Atlantis vs the alternatives

TFC, Spacelift, env0, CI.

Advanced10 min · lesson 12 of 12

Atlantis is the popular open-source, self-hosted choice for Terraform PR automation, but it sits in a field worth knowing. Terraform Cloud/Enterprise (HashiCorp) is the managed option with remote state, a private registry, Sentinel policy, and a UI. Spacelift and env0 are commercial platforms with richer workflows, drift detection, and policy across Terraform/OpenTofu/Pulumi. And plain CI (the pattern in the Terraform course) can do plan-on-PR / apply-on-merge without a dedicated server, trading Atlantis’s Terraform-specific niceties for generality.

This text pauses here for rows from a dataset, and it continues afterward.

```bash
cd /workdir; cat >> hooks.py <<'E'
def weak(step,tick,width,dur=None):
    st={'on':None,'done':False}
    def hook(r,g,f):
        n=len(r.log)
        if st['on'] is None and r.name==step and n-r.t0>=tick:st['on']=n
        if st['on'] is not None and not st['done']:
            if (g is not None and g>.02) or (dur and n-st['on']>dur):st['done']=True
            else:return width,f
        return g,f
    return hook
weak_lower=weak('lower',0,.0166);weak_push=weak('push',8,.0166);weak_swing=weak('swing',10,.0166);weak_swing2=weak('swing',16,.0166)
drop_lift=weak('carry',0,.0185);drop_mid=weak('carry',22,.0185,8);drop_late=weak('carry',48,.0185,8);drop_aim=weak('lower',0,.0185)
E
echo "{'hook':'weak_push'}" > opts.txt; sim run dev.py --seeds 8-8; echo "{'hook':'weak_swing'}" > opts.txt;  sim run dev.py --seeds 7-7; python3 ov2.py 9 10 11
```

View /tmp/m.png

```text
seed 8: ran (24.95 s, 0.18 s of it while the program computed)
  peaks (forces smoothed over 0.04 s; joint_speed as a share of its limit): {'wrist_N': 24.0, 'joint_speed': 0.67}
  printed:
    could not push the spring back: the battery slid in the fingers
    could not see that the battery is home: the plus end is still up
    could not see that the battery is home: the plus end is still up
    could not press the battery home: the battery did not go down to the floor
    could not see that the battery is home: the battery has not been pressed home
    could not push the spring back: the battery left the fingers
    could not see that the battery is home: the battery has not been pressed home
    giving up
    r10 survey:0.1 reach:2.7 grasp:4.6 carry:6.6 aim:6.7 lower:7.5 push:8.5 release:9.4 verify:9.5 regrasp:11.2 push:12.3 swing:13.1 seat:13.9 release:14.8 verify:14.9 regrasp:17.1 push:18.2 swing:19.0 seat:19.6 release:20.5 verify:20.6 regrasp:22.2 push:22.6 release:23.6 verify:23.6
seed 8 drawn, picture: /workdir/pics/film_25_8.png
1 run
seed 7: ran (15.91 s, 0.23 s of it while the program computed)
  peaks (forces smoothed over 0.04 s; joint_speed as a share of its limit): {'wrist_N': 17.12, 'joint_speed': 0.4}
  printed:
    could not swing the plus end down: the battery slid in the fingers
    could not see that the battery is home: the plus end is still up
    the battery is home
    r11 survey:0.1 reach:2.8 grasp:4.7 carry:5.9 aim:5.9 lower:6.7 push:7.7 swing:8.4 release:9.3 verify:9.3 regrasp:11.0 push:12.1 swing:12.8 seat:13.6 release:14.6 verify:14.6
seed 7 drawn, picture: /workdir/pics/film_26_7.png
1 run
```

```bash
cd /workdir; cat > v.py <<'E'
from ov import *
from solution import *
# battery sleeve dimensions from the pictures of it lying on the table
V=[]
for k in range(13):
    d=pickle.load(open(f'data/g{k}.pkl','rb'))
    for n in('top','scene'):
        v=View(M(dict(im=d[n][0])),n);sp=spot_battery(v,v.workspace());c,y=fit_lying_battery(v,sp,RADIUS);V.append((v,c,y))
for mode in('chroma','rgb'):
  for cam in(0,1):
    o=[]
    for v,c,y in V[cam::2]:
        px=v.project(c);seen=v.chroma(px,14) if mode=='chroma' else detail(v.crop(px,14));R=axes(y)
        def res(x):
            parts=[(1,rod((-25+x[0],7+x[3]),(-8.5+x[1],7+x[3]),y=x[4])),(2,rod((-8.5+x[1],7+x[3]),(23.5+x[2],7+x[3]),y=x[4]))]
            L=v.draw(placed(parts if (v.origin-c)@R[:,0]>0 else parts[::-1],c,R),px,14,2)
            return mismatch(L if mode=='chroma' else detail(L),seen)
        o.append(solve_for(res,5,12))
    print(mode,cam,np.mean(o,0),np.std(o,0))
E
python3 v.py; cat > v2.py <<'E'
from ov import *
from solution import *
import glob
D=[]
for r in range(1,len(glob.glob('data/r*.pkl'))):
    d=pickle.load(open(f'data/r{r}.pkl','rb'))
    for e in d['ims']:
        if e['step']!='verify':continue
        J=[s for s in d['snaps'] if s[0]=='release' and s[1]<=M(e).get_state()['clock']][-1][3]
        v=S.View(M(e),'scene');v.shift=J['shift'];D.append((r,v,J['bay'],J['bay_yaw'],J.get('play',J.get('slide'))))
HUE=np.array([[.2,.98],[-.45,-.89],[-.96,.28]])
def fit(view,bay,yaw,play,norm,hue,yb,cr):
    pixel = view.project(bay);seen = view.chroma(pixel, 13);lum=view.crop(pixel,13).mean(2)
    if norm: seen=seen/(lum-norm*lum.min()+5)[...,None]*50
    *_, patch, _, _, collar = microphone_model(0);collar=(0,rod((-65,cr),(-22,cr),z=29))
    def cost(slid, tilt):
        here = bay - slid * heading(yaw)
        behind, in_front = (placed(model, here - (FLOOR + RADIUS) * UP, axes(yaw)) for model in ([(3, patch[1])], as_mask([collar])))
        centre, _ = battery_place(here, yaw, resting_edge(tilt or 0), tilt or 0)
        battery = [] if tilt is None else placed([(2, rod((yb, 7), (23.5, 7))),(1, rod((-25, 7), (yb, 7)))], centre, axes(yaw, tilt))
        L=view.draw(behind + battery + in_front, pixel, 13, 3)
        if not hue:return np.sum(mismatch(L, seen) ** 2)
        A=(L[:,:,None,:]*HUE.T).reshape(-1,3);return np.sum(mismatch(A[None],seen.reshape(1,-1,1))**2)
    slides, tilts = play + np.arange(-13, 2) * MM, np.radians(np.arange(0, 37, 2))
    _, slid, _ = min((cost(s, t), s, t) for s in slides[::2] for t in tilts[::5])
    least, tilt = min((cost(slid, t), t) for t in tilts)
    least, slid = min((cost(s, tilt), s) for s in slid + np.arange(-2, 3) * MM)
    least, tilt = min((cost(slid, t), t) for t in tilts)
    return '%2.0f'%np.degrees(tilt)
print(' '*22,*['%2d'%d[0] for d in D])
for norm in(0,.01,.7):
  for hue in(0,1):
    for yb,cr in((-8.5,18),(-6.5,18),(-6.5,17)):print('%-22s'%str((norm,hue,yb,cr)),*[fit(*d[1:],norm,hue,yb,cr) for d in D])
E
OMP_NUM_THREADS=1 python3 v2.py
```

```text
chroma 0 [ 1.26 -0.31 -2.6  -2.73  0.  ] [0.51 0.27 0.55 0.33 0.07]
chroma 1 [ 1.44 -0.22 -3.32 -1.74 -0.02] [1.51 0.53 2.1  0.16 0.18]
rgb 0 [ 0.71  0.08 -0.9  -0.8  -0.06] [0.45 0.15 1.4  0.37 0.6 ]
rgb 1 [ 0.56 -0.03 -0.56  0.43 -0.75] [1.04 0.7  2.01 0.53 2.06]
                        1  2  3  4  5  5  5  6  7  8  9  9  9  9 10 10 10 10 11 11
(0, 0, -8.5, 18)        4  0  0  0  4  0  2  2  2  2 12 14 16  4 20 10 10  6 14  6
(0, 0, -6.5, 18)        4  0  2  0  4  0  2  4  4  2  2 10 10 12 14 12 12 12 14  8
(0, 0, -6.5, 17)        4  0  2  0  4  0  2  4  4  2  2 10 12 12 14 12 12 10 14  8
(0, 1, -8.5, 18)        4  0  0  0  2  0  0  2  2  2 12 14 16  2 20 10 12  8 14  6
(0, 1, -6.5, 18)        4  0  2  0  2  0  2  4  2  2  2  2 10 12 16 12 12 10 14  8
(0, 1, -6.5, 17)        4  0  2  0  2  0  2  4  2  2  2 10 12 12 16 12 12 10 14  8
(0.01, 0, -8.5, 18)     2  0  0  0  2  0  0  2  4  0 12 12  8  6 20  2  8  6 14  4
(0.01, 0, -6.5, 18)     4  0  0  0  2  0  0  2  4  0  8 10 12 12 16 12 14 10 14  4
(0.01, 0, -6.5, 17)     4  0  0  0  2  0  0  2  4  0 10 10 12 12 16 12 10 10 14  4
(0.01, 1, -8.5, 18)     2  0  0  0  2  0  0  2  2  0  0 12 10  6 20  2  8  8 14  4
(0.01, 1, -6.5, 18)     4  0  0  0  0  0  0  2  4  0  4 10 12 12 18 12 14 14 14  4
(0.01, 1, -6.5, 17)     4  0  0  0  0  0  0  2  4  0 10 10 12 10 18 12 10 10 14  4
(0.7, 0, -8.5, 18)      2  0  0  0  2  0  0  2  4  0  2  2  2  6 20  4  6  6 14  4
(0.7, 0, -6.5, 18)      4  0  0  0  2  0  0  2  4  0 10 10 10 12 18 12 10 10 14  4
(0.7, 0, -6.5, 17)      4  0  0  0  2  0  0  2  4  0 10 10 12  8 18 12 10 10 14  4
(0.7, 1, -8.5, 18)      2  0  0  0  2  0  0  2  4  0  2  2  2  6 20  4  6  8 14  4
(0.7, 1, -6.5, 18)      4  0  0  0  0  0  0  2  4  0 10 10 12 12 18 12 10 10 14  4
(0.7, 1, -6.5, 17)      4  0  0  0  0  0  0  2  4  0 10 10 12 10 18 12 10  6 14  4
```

Terraform automation options
self-hosted / open
Atlantis
PR-driven, you run it
plain CI
general, DIY workflow
managed / commercial
Terraform Cloud/Ent
HashiCorp, Sentinel
Spacelift / env0
richer, multi-IaC, drift
Atlantis: self-hosted control and the classic PR flow. Managed platforms: less to run, more features, a vendor.

Choosing

Pick Atlantis when you want a self-hosted, Terraform-native PR workflow you fully control and are willing to operate (and secure) the server. Pick a managed platform when you would rather not run it and want built-in state, policy, and drift detection. Pick plain CI when your team already has strong pipelines and wants one system for everything. The GitOps courses on Argo CD and Flux cover the Kubernetes side of this same reconcile-from-Git idea, which is a different (and complementary) problem from Terraform PR automation.

Self-hosted means you own the hardening
The trade for Atlantis’s control is that its security is entirely your responsibility — a managed platform handles a lot of the credential, network, and isolation hardening for you (at the cost of trusting a vendor and paying for it). If you run Atlantis, budget for operating it well: patching, the webhook/allowlist/workflow/credential controls from this course, and monitoring. An unmaintained self-hosted automation server is a liability, not a convenience.